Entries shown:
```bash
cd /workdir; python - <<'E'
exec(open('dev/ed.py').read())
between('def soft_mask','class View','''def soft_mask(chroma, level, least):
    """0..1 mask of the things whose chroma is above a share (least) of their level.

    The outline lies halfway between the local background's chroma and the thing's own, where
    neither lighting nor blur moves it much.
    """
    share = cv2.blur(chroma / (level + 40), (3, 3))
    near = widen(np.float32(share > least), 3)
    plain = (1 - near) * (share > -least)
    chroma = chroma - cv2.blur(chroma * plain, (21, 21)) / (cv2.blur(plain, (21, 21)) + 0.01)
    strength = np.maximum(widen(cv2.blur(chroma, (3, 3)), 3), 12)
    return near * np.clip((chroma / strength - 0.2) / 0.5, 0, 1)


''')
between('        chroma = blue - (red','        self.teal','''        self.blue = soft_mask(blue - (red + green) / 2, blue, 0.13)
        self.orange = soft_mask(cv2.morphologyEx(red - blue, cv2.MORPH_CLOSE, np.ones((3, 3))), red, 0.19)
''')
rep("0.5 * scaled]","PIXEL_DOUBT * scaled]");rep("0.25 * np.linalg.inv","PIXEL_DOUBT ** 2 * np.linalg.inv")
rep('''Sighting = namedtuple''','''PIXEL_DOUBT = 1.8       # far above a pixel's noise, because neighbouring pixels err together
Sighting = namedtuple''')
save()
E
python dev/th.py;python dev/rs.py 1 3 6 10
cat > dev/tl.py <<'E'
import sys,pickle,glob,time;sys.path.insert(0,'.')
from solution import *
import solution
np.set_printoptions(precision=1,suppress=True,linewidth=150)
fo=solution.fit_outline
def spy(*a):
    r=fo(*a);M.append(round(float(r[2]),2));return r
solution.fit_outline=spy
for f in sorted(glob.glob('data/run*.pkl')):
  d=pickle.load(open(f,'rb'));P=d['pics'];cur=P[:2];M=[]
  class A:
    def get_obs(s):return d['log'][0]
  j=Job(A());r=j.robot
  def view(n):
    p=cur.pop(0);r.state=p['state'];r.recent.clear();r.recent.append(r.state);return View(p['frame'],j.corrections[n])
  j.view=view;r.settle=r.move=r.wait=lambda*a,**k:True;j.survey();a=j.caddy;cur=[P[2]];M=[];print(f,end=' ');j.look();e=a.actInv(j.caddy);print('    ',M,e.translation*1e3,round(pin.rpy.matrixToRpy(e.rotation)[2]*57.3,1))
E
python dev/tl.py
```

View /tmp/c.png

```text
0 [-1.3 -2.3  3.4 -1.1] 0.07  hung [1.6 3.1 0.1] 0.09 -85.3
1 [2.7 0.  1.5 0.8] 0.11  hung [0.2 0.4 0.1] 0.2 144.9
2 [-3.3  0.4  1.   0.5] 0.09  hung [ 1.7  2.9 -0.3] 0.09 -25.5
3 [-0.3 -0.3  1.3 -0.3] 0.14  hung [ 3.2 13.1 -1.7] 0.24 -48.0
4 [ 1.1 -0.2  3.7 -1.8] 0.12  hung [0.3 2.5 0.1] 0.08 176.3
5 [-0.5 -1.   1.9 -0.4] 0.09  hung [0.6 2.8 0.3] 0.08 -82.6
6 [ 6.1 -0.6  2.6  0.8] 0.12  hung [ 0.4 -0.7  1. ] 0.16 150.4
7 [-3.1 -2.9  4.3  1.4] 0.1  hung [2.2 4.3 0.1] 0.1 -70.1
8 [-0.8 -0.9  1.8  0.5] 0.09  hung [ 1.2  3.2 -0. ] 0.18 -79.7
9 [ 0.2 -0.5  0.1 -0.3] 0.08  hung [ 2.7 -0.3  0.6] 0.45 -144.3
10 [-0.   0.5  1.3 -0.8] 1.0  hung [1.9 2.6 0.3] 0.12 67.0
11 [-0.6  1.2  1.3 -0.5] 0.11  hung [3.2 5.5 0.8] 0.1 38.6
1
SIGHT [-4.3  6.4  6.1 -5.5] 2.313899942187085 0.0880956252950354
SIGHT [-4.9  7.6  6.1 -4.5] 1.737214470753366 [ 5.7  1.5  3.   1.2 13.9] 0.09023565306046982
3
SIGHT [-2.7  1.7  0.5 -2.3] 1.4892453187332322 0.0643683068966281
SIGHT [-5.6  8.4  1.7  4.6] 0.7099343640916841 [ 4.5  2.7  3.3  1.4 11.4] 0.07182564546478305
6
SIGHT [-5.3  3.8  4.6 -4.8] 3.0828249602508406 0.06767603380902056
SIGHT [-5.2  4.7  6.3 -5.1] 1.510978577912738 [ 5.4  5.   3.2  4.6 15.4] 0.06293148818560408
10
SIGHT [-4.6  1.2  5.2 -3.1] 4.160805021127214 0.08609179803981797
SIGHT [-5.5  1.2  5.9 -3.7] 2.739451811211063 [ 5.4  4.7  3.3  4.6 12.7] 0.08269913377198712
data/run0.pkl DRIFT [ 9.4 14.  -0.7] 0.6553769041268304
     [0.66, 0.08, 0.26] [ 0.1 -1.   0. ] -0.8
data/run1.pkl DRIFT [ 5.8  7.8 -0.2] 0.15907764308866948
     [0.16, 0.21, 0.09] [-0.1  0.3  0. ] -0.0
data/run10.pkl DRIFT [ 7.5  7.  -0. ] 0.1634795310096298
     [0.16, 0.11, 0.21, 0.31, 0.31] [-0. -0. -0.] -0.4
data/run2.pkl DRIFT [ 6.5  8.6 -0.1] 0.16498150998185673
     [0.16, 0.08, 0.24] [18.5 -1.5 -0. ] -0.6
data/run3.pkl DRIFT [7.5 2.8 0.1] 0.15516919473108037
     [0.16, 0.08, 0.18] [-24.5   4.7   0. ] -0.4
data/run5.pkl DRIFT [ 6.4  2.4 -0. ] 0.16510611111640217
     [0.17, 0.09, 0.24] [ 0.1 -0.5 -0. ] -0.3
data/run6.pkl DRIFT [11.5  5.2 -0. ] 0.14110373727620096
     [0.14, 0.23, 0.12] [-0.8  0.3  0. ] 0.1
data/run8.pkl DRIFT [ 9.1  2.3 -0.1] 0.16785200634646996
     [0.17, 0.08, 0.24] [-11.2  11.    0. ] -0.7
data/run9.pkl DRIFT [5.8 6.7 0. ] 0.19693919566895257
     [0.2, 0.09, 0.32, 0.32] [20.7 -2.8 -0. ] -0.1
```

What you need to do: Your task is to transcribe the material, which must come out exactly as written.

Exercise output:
```bash
cd /workdir; python - <<'E'
exec(open('dev/ed.py').read())
between('def soft_mask','class View','''def soft_mask(chroma, level, least):
    """0..1 mask of the things whose chroma is above a share (least) of their level.

    The outline lies halfway between the local background's chroma and the thing's own, where
    neither lighting nor blur moves it much.
    """
    share = cv2.blur(chroma / (level + 40), (3, 3))
    near = widen(np.float32(share > least), 3)
    plain = (1 - near) * (share > -least)
    chroma = chroma - cv2.blur(chroma * plain, (21, 21)) / (cv2.blur(plain, (21, 21)) + 0.01)
    strength = np.maximum(widen(cv2.blur(chroma, (3, 3)), 3), 12)
    return near * np.clip((chroma / strength - 0.2) / 0.5, 0, 1)


''')
between('        chroma = blue - (red','        self.teal','''        self.blue = soft_mask(blue - (red + green) / 2, blue, 0.13)
        self.orange = soft_mask(cv2.morphologyEx(red - blue, cv2.MORPH_CLOSE, np.ones((3, 3))), red, 0.19)
''')
rep("0.5 * scaled]","PIXEL_DOUBT * scaled]");rep("0.25 * np.linalg.inv","PIXEL_DOUBT ** 2 * np.linalg.inv")
rep('''Sighting = namedtuple''','''PIXEL_DOUBT = 1.8       # far above a pixel's noise, because neighbouring pixels err together
Sighting = namedtuple''')
save()
E
python dev/th.py;python dev/rs.py 1 3 6 10
cat > dev/tl.py <<'E'
import sys,pickle,glob,time;sys.path.insert(0,'.')
from solution import *
import solution
np.set_printoptions(precision=1,suppress=True,linewidth=150)
fo=solution.fit_outline
def spy(*a):
    r=fo(*a);M.append(round(float(r[2]),2));return r
solution.fit_outline=spy
for f in sorted(glob.glob('data/run*.pkl')):
  d=pickle.load(open(f,'rb'));P=d['pics'];cur=P[:2];M=[]
  class A:
    def get_obs(s):return d['log'][0]
  j=Job(A());r=j.robot
  def view(n):
    p=cur.pop(0);r.state=p['state'];r.recent.clear();r.recent.append(r.state);return View(p['frame'],j.corrections[n])
  j.view=view;r.settle=r.move=r.wait=lambda*a,**k:True;j.survey();a=j.caddy;cur=[P[2]];M=[];print(f,end=' ');j.look();e=a.actInv(j.caddy);print('    ',M,e.translation*1e3,round(pin.rpy.matrixToRpy(e.rotation)[2]*57.3,1))
E
python dev/tl.py
```

View /tmp/c.png

```text
0 [-1.3 -2.3  3.4 -1.1] 0.07  hung [1.6 3.1 0.1] 0.09 -85.3
1 [2.7 0.  1.5 0.8] 0.11  hung [0.2 0.4 0.1] 0.2 144.9
2 [-3.3  0.4  1.   0.5] 0.09  hung [ 1.7  2.9 -0.3] 0.09 -25.5
3 [-0.3 -0.3  1.3 -0.3] 0.14  hung [ 3.2 13.1 -1.7] 0.24 -48.0
4 [ 1.1 -0.2  3.7 -1.8] 0.12  hung [0.3 2.5 0.1] 0.08 176.3
5 [-0.5 -1.   1.9 -0.4] 0.09  hung [0.6 2.8 0.3] 0.08 -82.6
6 [ 6.1 -0.6  2.6  0.8] 0.12  hung [ 0.4 -0.7  1. ] 0.16 150.4
7 [-3.1 -2.9  4.3  1.4] 0.1  hung [2.2 4.3 0.1] 0.1 -70.1
8 [-0.8 -0.9  1.8  0.5] 0.09  hung [ 1.2  3.2 -0. ] 0.18 -79.7
9 [ 0.2 -0.5  0.1 -0.3] 0.08  hung [ 2.7 -0.3  0.6] 0.45 -144.3
10 [-0.   0.5  1.3 -0.8] 1.0  hung [1.9 2.6 0.3] 0.12 67.0
11 [-0.6  1.2  1.3 -0.5] 0.11  hung [3.2 5.5 0.8] 0.1 38.6
1
SIGHT [-4.3  6.4  6.1 -5.5] 2.313899942187085 0.0880956252950354
SIGHT [-4.9  7.6  6.1 -4.5] 1.737214470753366 [ 5.7  1.5  3.   1.2 13.9] 0.09023565306046982
3
SIGHT [-2.7  1.7  0.5 -2.3] 1.4892453187332322 0.0643683068966281
SIGHT [-5.6  8.4  1.7  4.6] 0.7099343640916841 [ 4.5  2.7  3.3  1.4 11.4] 0.07182564546478305
6
SIGHT [-5.3  3.8  4.6 -4.8] 3.0828249602508406 0.06767603380902056
SIGHT [-5.2  4.7  6.3 -5.1] 1.510978577912738 [ 5.4  5.   3.2  4.6 15.4] 0.06293148818560408
10
SIGHT [-4.6  1.2  5.2 -3.1] 4.160805021127214 0.08609179803981797
SIGHT [-5.5  1.2  5.9 -3.7] 2.739451811211063 [ 5.4  4.7  3.3  4.6 12.7] 0.08269913377198712
data/run0.pkl DRIFT [ 9.4 14.  -0.7] 0.6553769041268304
     [0.66, 0.08, 0.26] [ 0.1 -1.   0. ] -0.8
data/run1.pkl DRIFT [ 5.8  7.8 -0.2] 0.15907764308866948
     [0.16, 0.21, 0.09] [-0.1  0.3  0. ] -0.0
data/run10.pkl DRIFT [ 7.5  7.  -0. ] 0.1634795310096298
     [0.16, 0.11, 0.21, 0.31, 0.31] [-0. -0. -0.] -0.4
data/run2.pkl DRIFT [ 6.5  8.6 -0.1] 0.16498150998185673
     [0.16, 0.08, 0.24] [18.5 -1.5 -0. ] -0.6
data/run3.pkl DRIFT [7.5 2.8 0.1] 0.15516919473108037
     [0.16, 0.08, 0.18] [-24.5   4.7   0. ] -0.4
data/run5.pkl DRIFT [ 6.4  2.4 -0. ] 0.16510611111640217
     [0.17, 0.09, 0.24] [ 0.1 -0.5 -0. ] -0.3
data/run6.pkl DRIFT [11.5  5.2 -0. ] 0.14110373727620096
     [0.14, 0.23, 0.12] [-0.8  0.3  0. ] 0.1
data/run8.pkl DRIFT [ 9.1  2.3 -0.1] 0.16785200634646996
     [0.17, 0.08, 0.24] [-11.2  11.    0. ] -0.7
data/run9.pkl DRIFT [5.8 6.7 0. ] 0.19693919566895257
     [0.2, 0.09, 0.32, 0.32] [20.7 -2.8 -0. ] -0.1
```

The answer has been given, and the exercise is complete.